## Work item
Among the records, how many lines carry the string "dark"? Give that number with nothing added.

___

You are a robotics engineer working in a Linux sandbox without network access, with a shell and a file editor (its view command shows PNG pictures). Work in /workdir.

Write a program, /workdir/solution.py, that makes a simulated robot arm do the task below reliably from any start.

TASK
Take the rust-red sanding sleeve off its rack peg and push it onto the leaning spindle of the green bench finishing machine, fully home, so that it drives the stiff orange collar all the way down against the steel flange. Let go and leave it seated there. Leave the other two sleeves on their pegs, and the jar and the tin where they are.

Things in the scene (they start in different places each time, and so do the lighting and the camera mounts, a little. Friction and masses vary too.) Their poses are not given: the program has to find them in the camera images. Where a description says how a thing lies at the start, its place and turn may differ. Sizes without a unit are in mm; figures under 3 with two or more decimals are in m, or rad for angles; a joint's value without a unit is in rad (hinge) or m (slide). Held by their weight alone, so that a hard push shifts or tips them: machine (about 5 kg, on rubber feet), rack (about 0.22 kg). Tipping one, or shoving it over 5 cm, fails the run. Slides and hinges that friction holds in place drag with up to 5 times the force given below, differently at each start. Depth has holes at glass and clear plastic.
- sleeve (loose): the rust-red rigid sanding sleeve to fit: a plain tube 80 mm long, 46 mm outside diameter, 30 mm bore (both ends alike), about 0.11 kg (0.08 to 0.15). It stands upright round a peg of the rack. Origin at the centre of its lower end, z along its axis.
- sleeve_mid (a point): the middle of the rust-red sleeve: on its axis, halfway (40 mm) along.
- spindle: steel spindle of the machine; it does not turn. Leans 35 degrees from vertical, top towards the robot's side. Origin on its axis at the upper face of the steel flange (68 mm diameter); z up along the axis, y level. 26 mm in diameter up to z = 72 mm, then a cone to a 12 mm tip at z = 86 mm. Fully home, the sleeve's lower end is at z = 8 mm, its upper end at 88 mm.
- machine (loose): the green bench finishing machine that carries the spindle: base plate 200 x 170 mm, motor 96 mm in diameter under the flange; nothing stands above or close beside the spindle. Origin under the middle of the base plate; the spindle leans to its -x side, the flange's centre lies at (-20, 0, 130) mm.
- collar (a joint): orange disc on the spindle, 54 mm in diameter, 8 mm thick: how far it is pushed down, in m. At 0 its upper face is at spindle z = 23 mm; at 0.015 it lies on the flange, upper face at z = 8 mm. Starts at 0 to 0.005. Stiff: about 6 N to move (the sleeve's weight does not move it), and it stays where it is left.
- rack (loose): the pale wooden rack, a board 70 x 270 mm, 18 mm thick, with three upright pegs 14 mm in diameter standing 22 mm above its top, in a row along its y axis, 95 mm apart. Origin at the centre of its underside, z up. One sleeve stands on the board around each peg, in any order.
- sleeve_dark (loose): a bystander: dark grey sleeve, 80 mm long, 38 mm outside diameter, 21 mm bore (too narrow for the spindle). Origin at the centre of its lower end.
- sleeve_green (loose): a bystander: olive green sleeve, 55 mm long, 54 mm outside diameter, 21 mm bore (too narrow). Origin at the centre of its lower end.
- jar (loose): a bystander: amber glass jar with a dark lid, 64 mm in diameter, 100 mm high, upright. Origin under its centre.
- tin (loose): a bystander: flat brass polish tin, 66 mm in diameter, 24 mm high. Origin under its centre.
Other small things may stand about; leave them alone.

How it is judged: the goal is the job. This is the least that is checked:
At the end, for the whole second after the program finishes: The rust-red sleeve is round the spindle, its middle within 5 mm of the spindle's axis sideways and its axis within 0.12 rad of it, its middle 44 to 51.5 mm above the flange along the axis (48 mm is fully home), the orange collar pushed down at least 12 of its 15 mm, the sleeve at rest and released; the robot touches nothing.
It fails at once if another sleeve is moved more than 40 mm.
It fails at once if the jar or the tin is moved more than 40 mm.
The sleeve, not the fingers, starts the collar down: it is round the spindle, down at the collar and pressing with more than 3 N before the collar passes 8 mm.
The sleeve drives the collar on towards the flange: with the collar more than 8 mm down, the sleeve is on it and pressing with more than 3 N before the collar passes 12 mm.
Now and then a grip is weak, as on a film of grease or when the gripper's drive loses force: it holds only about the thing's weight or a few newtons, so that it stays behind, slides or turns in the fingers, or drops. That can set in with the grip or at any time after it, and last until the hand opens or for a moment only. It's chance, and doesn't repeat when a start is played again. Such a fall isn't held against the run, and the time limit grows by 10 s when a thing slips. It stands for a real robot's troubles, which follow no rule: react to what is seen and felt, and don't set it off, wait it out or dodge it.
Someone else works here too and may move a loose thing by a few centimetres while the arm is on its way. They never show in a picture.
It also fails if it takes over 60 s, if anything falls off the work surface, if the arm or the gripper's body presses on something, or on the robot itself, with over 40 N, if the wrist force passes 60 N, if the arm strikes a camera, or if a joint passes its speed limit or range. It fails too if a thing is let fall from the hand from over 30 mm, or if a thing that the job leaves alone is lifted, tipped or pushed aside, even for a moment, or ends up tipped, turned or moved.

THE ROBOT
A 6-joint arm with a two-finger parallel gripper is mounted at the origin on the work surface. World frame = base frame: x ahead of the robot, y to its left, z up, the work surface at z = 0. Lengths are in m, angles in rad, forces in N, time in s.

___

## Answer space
2